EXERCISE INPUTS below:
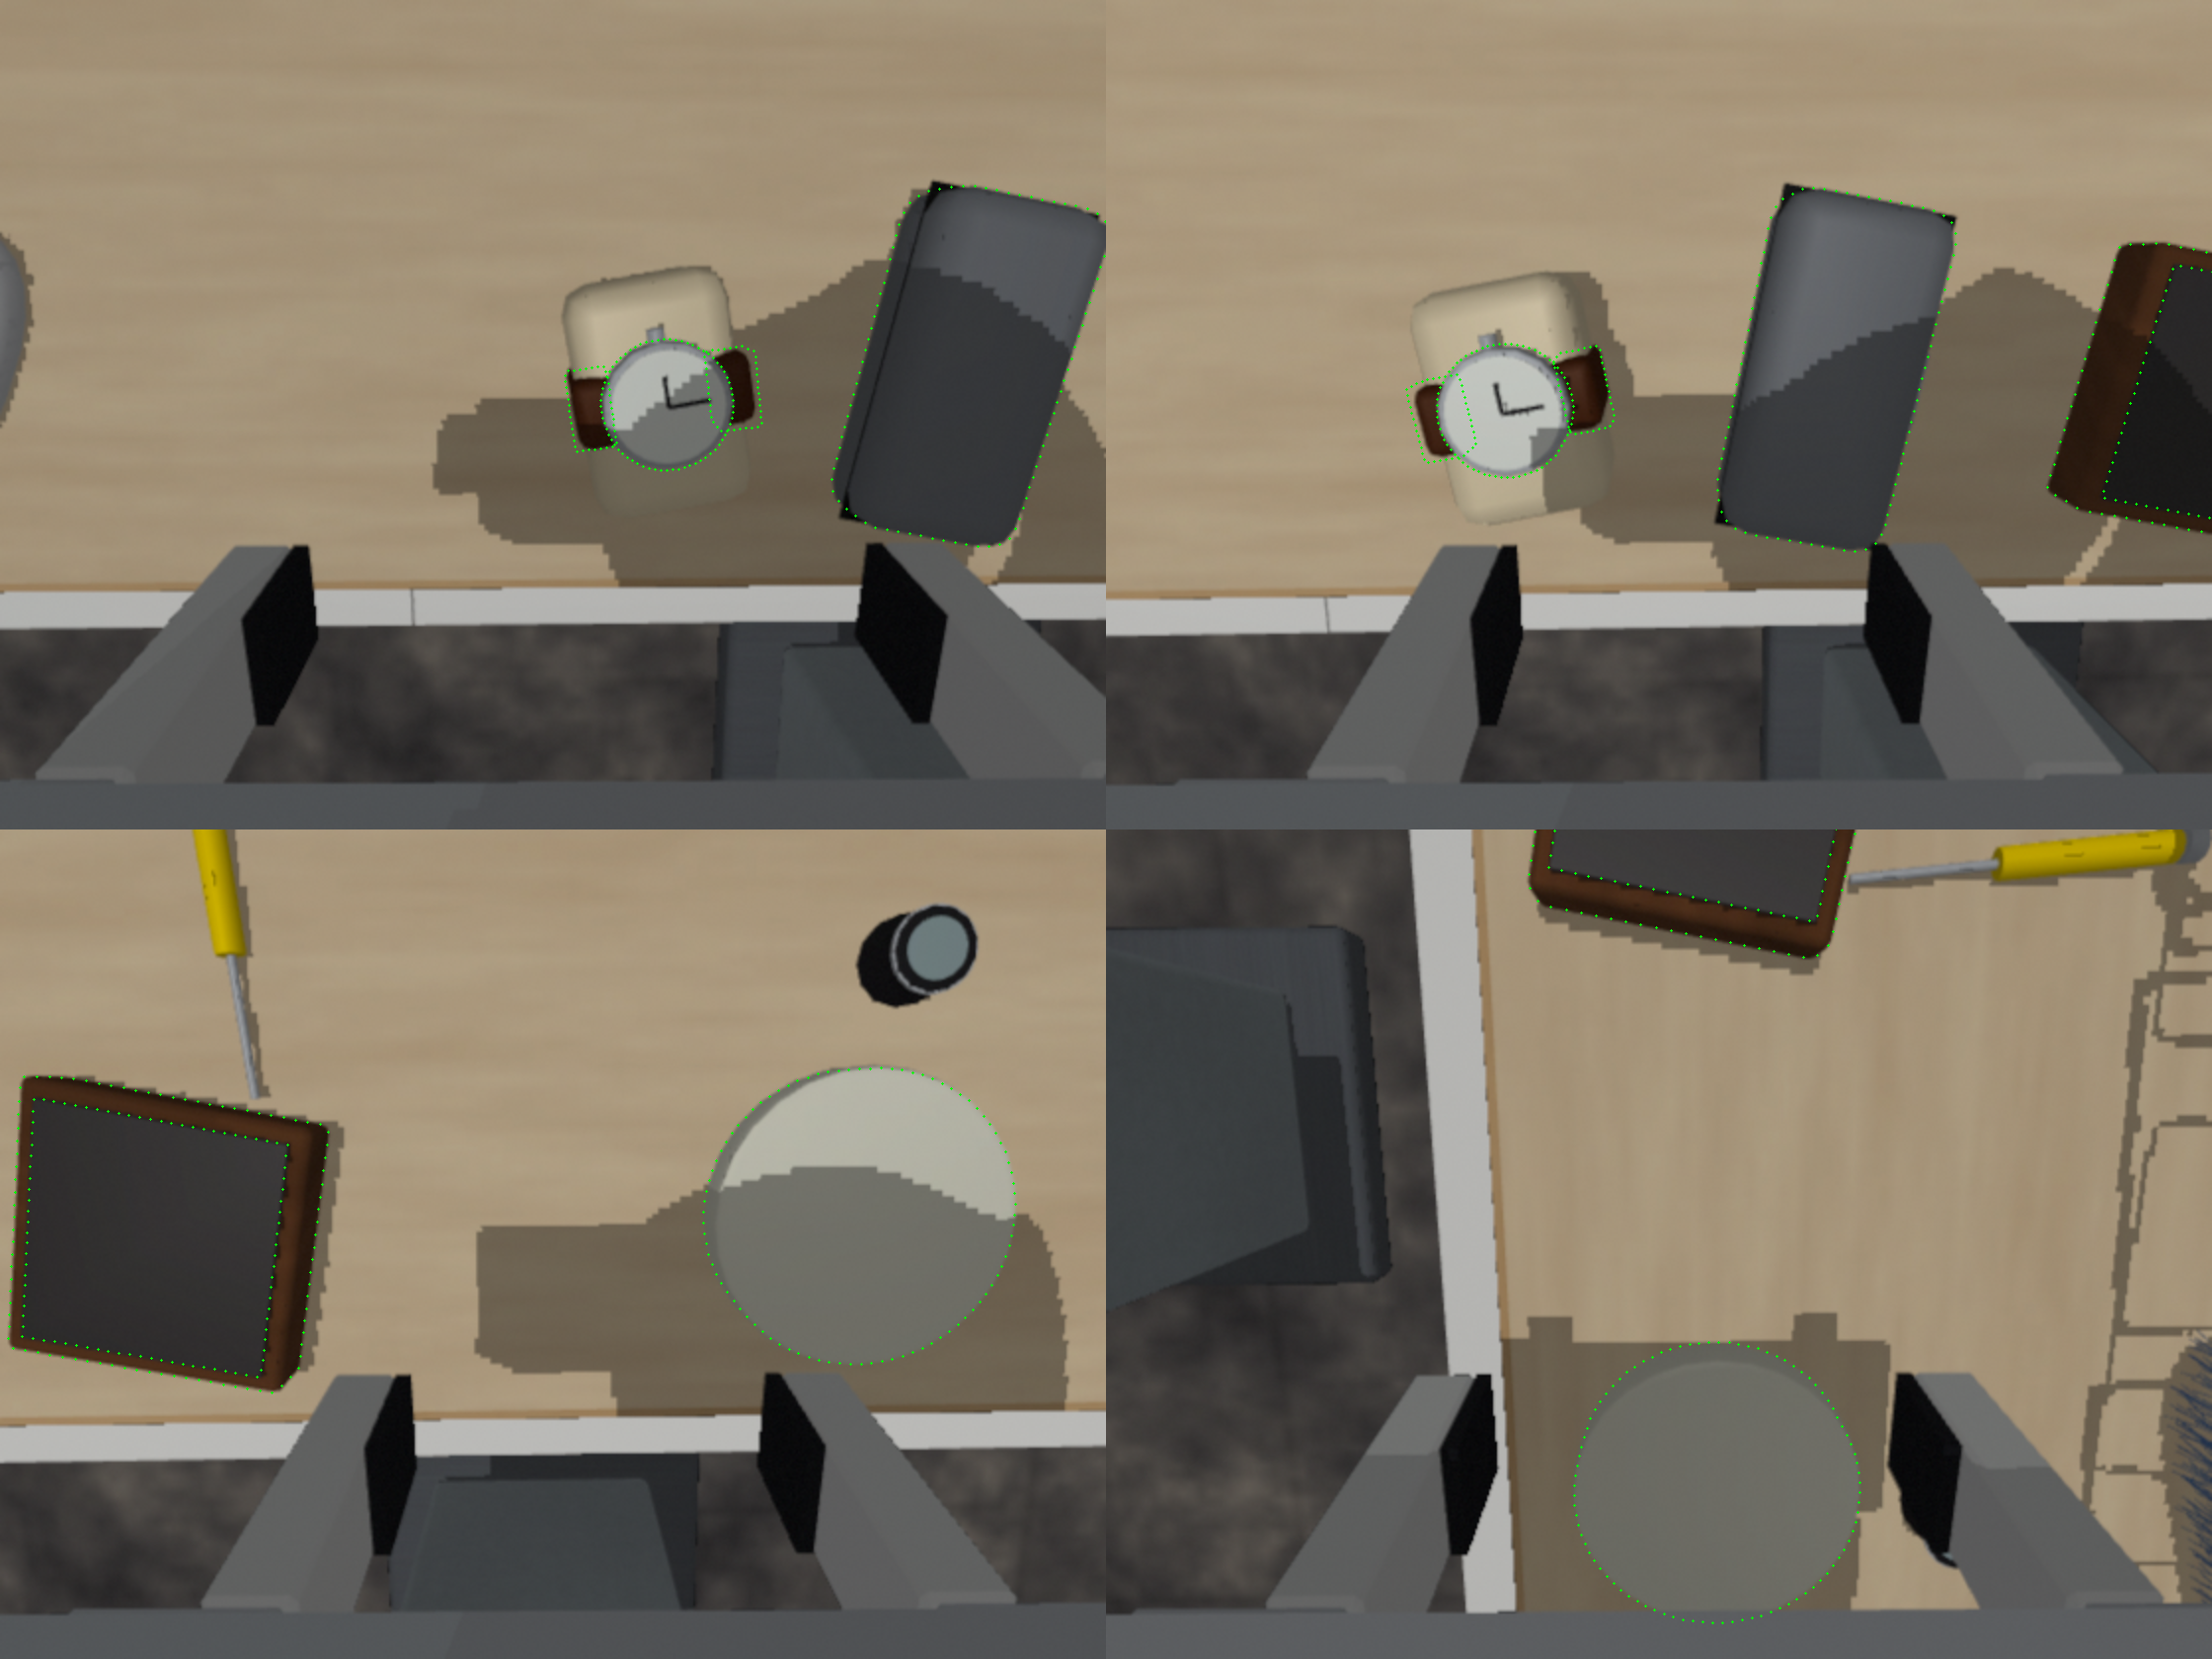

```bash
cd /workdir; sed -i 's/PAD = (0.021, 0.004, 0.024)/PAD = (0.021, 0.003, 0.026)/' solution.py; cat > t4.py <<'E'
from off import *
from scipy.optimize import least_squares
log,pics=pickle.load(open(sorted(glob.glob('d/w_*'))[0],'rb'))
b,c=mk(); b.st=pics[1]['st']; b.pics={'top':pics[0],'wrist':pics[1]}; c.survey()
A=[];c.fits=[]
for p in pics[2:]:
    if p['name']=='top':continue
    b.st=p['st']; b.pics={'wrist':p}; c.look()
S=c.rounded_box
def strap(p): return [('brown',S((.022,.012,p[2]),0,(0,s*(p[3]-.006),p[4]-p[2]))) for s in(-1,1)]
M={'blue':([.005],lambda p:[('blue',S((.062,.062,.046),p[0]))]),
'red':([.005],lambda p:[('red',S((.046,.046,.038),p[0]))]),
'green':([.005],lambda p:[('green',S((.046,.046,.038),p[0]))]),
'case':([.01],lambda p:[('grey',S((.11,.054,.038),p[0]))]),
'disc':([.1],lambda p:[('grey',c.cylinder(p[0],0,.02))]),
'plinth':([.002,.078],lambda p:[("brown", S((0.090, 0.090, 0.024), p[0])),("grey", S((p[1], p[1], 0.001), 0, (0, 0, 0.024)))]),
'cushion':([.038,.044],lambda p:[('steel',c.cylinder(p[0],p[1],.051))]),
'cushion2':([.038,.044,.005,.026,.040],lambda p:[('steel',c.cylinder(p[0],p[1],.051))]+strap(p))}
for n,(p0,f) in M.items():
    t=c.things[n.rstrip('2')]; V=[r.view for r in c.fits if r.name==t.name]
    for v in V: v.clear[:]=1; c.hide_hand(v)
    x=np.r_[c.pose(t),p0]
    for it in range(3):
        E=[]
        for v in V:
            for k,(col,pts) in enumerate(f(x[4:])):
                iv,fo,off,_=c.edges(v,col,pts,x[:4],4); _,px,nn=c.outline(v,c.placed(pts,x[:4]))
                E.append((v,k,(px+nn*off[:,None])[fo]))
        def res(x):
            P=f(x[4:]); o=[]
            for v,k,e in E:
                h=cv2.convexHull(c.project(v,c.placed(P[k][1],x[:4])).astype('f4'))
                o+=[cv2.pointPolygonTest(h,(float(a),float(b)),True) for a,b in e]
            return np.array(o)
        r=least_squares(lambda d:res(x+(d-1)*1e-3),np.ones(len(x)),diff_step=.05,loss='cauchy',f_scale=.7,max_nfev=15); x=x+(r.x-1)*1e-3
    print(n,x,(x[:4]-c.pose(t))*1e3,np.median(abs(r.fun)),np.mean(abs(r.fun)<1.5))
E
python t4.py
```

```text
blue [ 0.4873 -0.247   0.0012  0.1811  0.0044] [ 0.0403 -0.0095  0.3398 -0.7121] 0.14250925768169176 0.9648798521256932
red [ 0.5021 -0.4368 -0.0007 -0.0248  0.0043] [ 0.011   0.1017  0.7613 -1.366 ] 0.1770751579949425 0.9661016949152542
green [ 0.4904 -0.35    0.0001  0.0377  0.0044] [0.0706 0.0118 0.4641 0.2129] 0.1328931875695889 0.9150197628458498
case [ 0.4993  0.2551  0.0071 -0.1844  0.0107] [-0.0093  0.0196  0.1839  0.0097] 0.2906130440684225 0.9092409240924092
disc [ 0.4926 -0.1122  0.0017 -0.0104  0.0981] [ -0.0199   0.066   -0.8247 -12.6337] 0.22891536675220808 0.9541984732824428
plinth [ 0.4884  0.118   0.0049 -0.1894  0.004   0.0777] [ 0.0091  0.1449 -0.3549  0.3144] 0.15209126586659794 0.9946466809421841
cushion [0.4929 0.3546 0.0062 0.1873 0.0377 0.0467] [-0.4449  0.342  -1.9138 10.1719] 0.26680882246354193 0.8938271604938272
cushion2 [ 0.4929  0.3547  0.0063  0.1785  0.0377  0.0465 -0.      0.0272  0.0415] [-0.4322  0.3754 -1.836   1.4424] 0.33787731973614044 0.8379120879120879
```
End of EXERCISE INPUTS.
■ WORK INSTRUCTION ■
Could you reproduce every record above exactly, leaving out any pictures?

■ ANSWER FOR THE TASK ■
```bash
cd /workdir; sed -i 's/PAD = (0.021, 0.004, 0.024)/PAD = (0.021, 0.003, 0.026)/' solution.py; cat > t4.py <<'E'
from off import *
from scipy.optimize import least_squares
log,pics=pickle.load(open(sorted(glob.glob('d/w_*'))[0],'rb'))
b,c=mk(); b.st=pics[1]['st']; b.pics={'top':pics[0],'wrist':pics[1]}; c.survey()
A=[];c.fits=[]
for p in pics[2:]:
    if p['name']=='top':continue
    b.st=p['st']; b.pics={'wrist':p}; c.look()
S=c.rounded_box
def strap(p): return [('brown',S((.022,.012,p[2]),0,(0,s*(p[3]-.006),p[4]-p[2]))) for s in(-1,1)]
M={'blue':([.005],lambda p:[('blue',S((.062,.062,.046),p[0]))]),
'red':([.005],lambda p:[('red',S((.046,.046,.038),p[0]))]),
'green':([.005],lambda p:[('green',S((.046,.046,.038),p[0]))]),
'case':([.01],lambda p:[('grey',S((.11,.054,.038),p[0]))]),
'disc':([.1],lambda p:[('grey',c.cylinder(p[0],0,.02))]),
'plinth':([.002,.078],lambda p:[("brown", S((0.090, 0.090, 0.024), p[0])),("grey", S((p[1], p[1], 0.001), 0, (0, 0, 0.024)))]),
'cushion':([.038,.044],lambda p:[('steel',c.cylinder(p[0],p[1],.051))]),
'cushion2':([.038,.044,.005,.026,.040],lambda p:[('steel',c.cylinder(p[0],p[1],.051))]+strap(p))}
for n,(p0,f) in M.items():
    t=c.things[n.rstrip('2')]; V=[r.view for r in c.fits if r.name==t.name]
    for v in V: v.clear[:]=1; c.hide_hand(v)
    x=np.r_[c.pose(t),p0]
    for it in range(3):
        E=[]
        for v in V:
            for k,(col,pts) in enumerate(f(x[4:])):
                iv,fo,off,_=c.edges(v,col,pts,x[:4],4); _,px,nn=c.outline(v,c.placed(pts,x[:4]))
                E.append((v,k,(px+nn*off[:,None])[fo]))
        def res(x):
            P=f(x[4:]); o=[]
            for v,k,e in E:
                h=cv2.convexHull(c.project(v,c.placed(P[k][1],x[:4])).astype('f4'))
                o+=[cv2.pointPolygonTest(h,(float(a),float(b)),True) for a,b in e]
            return np.array(o)
        r=least_squares(lambda d:res(x+(d-1)*1e-3),np.ones(len(x)),diff_step=.05,loss='cauchy',f_scale=.7,max_nfev=15); x=x+(r.x-1)*1e-3
    print(n,x,(x[:4]-c.pose(t))*1e3,np.median(abs(r.fun)),np.mean(abs(r.fun)<1.5))
E
python t4.py
```

```text
blue [ 0.4873 -0.247   0.0012  0.1811  0.0044] [ 0.0403 -0.0095  0.3398 -0.7121] 0.14250925768169176 0.9648798521256932
red [ 0.5021 -0.4368 -0.0007 -0.0248  0.0043] [ 0.011   0.1017  0.7613 -1.366 ] 0.1770751579949425 0.9661016949152542
green [ 0.4904 -0.35    0.0001  0.0377  0.0044] [0.0706 0.0118 0.4641 0.2129] 0.1328931875695889 0.9150197628458498
case [ 0.4993  0.2551  0.0071 -0.1844  0.0107] [-0.0093  0.0196  0.1839  0.0097] 0.2906130440684225 0.9092409240924092
disc [ 0.4926 -0.1122  0.0017 -0.0104  0.0981] [ -0.0199   0.066   -0.8247 -12.6337] 0.22891536675220808 0.9541984732824428
plinth [ 0.4884  0.118   0.0049 -0.1894  0.004   0.0777] [ 0.0091  0.1449 -0.3549  0.3144] 0.15209126586659794 0.9946466809421841
cushion [0.4929 0.3546 0.0062 0.1873 0.0377 0.0467] [-0.4449  0.342  -1.9138 10.1719] 0.26680882246354193 0.8938271604938272
cushion2 [ 0.4929  0.3547  0.0063  0.1785  0.0377  0.0465 -0.      0.0272  0.0415] [-0.4322  0.3754 -1.836   1.4424] 0.33787731973614044 0.8379120879120879
```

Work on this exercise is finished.